Report: DHS Not Addressing Cyber Threats to Building Access Control Systems

Federal Facility Physical Security

The Department of Homeland Security is doing an inadequate job assessing and addressing the risk posed by cyber threats to access control systems at federal facilities.

Civil watchdogs at the Government Accountability Office are warning the Department of Homeland Security and the Government Services Agency about unaddressed risks posed to building access control systems at federal facilities.

The systems in question are those that prevent unauthorized access to federal facilities like door locks and other security devices. Of course, these devices are increasingly interconnected and exposed to a bevy of threats that could be exploited by an attacker to breach physical security barriers in government buildings.

According to a GAO report, the DHS has virtually no strategy and no personnel in place to define, assess or address the risk posed by cyberattacks targeting building access control systems at more than 9,000 federal facilities protected by the Federal Protective Service (FPS) as of October 2014.

The report also concluded that the GSA has neither assessed the risk of building control systems nor has it conducted security control assessments for many of its building control systems. However, the GSA has conducted security assessments of the building control systems that are in about 500 of its 1,500 FPS-protected facilities and plans to complete the remainder in fiscal year 2015.

The GAO assessed 20 of the GSA’s 110 security assessment reports prepared between 2010 and 2014 and found that those reports were not comprehensive or fully consistent with FISMA implementation guidelines. For example, the watchdog says that 25 percent of reports it examined looked at access device systems to determine whether users were required to enter usernames and passwords before login. However, these audits did not check if these systems enforced password complexity requirements.

“By not developing a strategy document for assessing cyber risk to facility and security systems, DHS and, in particular, NPPD have not effectively articulated a vision for organizing and prioritizing efforts to address the cyber risk facing federal facilities that DHS is responsible for protecting,” the GAO wrote.

The DHS’s National Protection and Programs Directorate (NPPD) claims their lack of strategy is “because cyber threats involving these systems are an emerging issue.” The Interagency Security Committee (ISC), the DHS unit tasked with developing physical security standards, says it’s been too bogged down with  recent incidents involving active shooters and other workplace violence to revise its Design-Basis Threat report. That report, which is issued to the various federal agencies, examines how exposed federal facilities are to attack and what needs to be done in order to protect those buildings.

Not addressing this threat could result in disruptions of agency operations or harm to occupants of federal facilities

The GAO is recommending that Homeland Security develop and implement a strategy to address cyber risks posed to building and access control systems that defines the problem, identifies roles and responsibilities, analyzes the resources needed and identifies a methodology for assessing this cyber risk.
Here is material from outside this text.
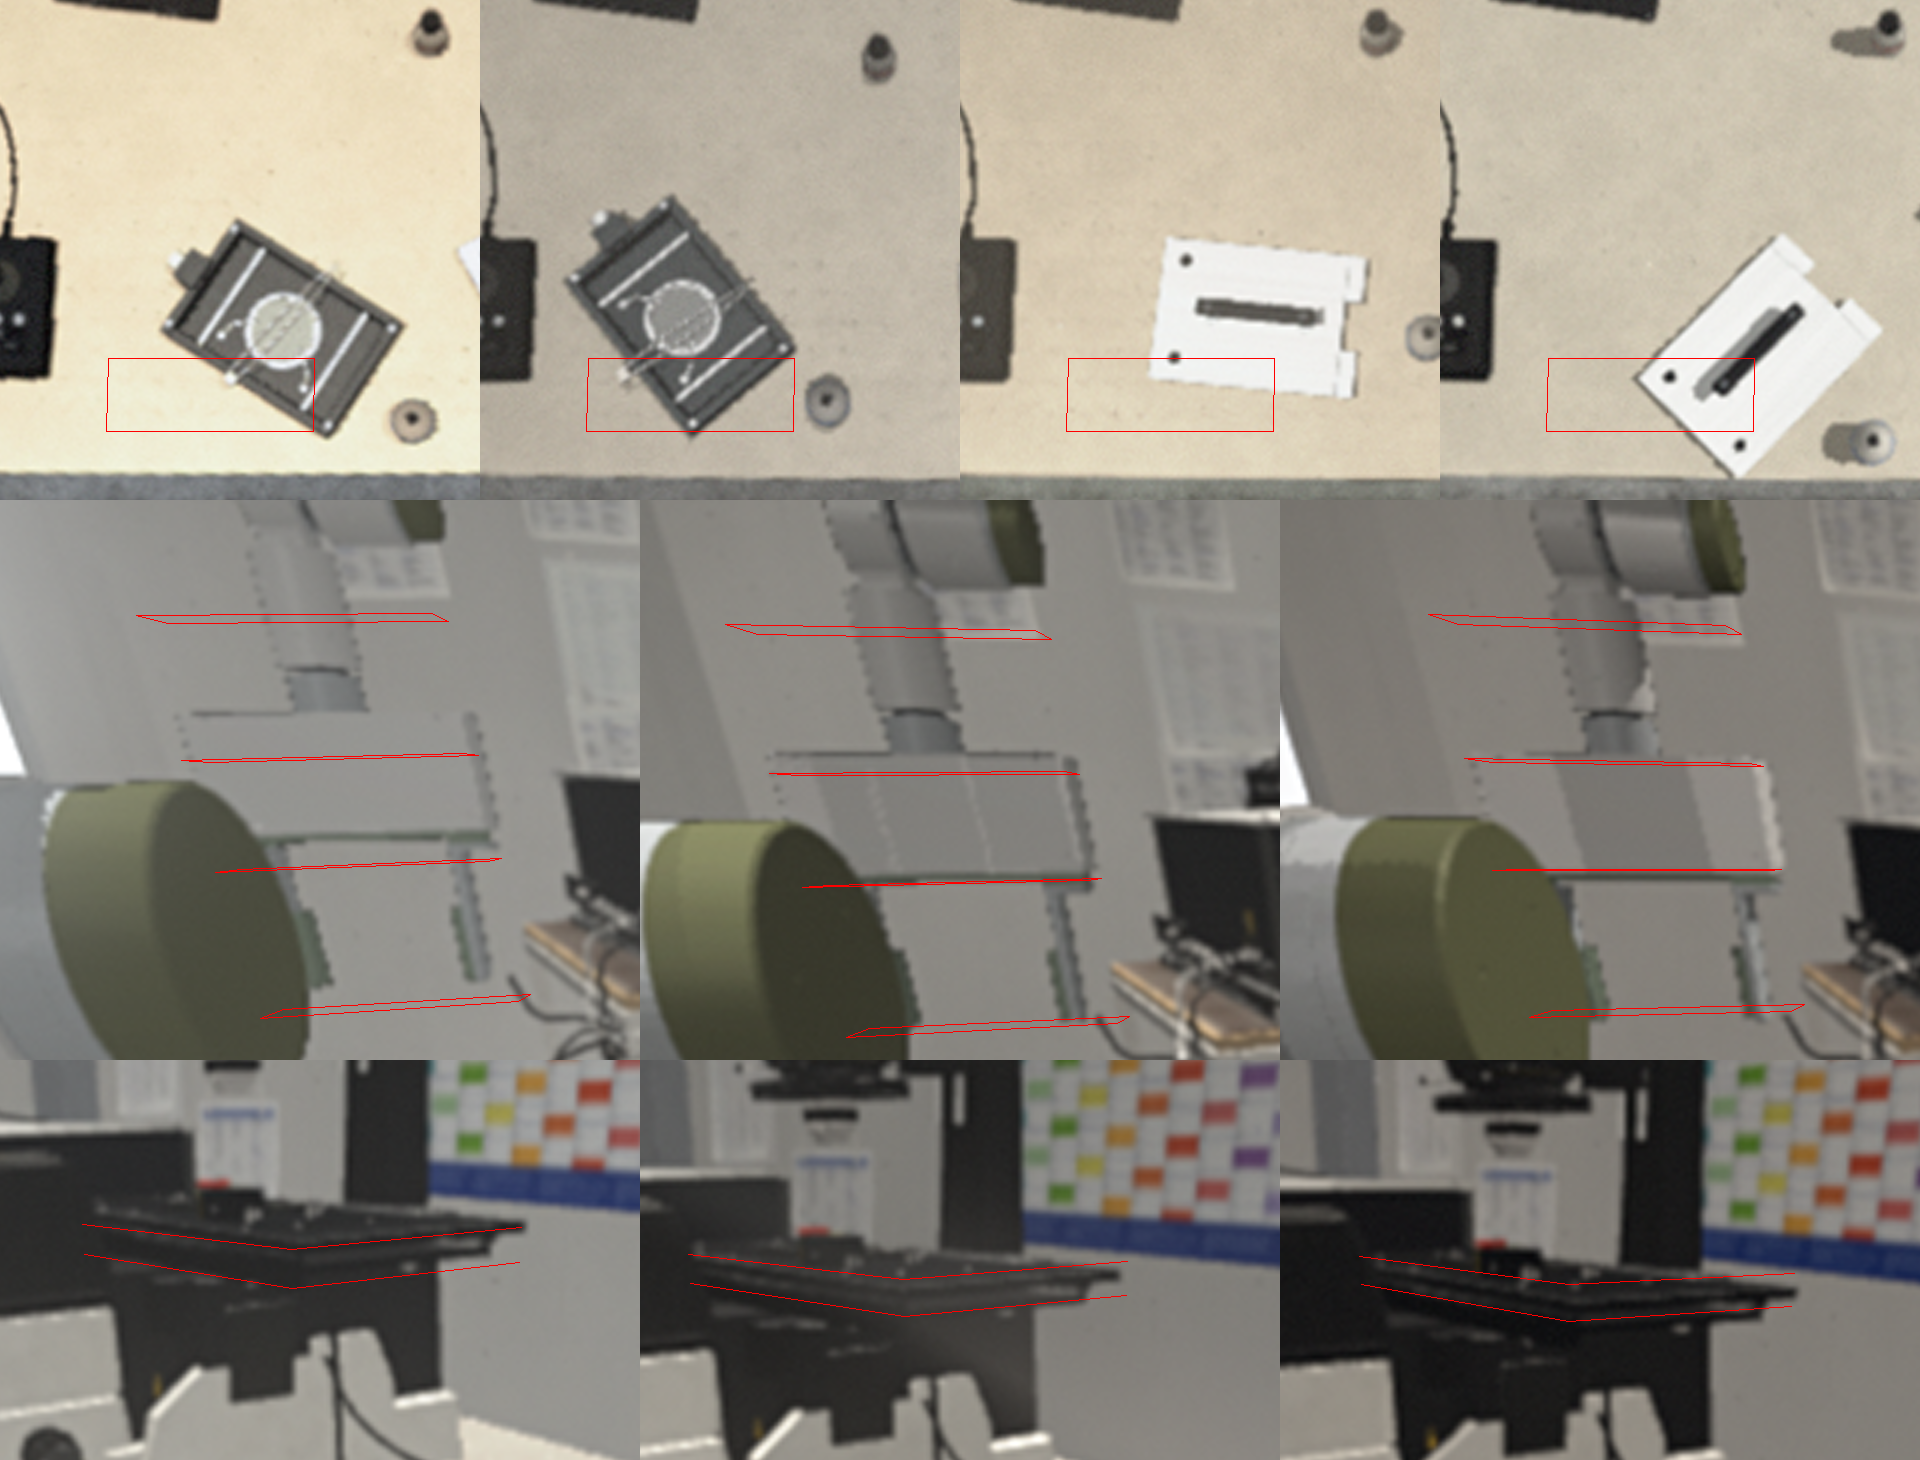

They say the DHS should also direct the ISC to revise its Design-Basis Threat report to include cyber threats to building and access control systems and assess cyber risk of its building control systems fully reflecting Federal Information Security Management Act and its guidelines.

The DHS and GSA agree with the GAO’s recommendations.

“According to experts and security officials we interviewed, not addressing this threat could result in disruptions of agency operations or harm to occupants of federal facilities,” the GAO said. “In addition, because GSA owns building control systems in about 1,500 FPS protected facilities that are part of the nation’s critical infrastructure, it is vital that these systems are assessed in a manner that is fully consistent with FISMA and its implementation guidelines.”